Evaluation functions for cutoff search , Computer Engineering

Assignment Help:

Evaluation Functions for Cutoff Search - artificial intelligent

Evaluation functions guess the score that may be guaranteed if a specific world state is reached. In chess, such evaluation functions have been known long before computers came along. Simply, one such function counts the number of pieces on the board for a specific player. A more complicated function scores more for the more influential pieces as queens and rooks: each pawn is worth 1, knights and bishops score 3, queen's score 9 and rooks score 5. These scores are utilized in a weighted linear function, where the number of pieces of a particular type is multiplied by a weight, and all the products are added up. For instance, if in a specific board state, player one has 1 bishop,  6 pawns ,2 rooks ,1 knight and 1 queen, then the evaluation function, for that board state f, B, would be calculated as follows:

f(B) = 1*6 + 3*1 + 3*1 + 5*2 + 9*1 = 31

In bold , the numbers are the weights in this evaluation function (for example , the scores assigned to the pieces).

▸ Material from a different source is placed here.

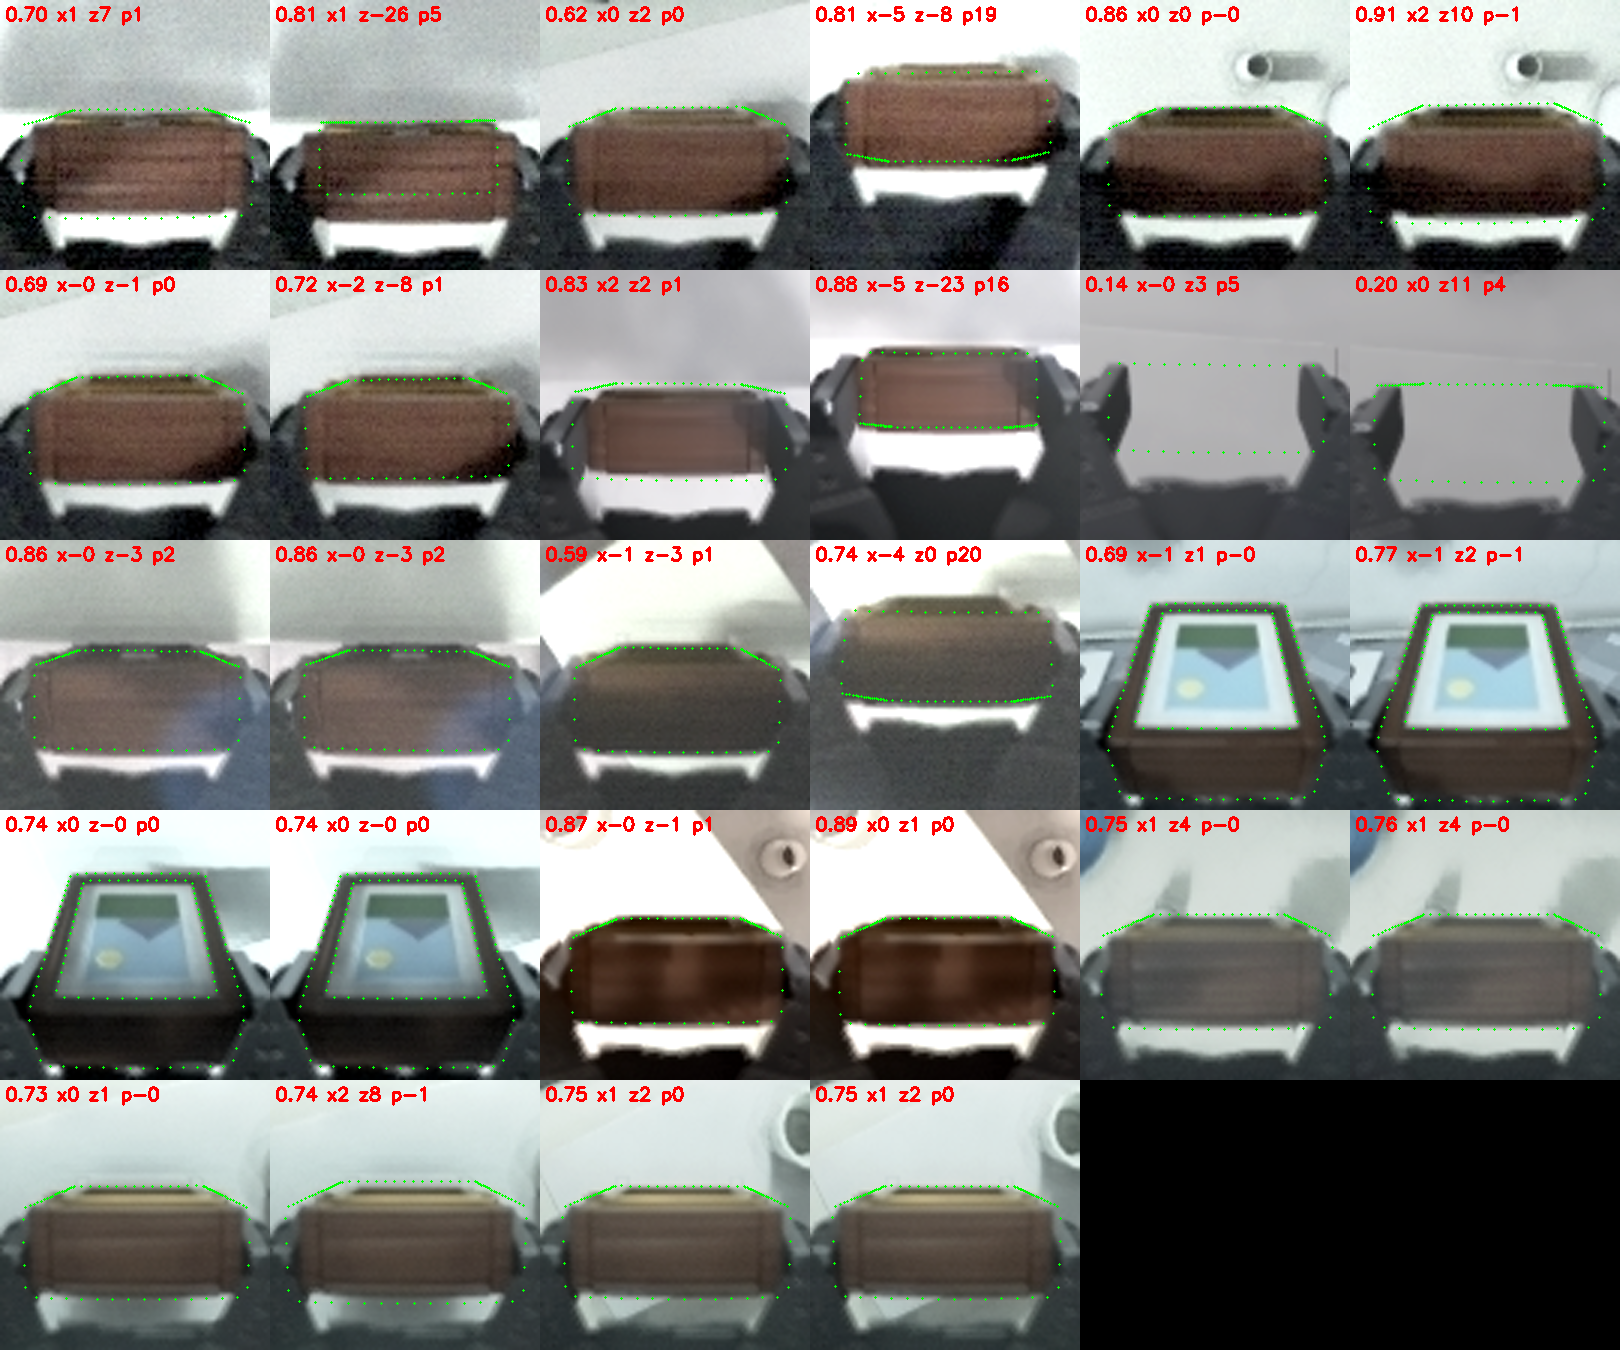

Preferably, evaluation functions should be fast to calculate. If they take very much time to calculate, then less of the space will be searched in a given time restriction. Evaluation functions should, ideally also match the real score in goal states. This is, Of course not true for our weighted linear function n in chess, because goal states only score 1 for a win and 0 for a loss. Actually  we do not need the match to be exact - we may use any values for an evaluation function, as long it scores more for better board states.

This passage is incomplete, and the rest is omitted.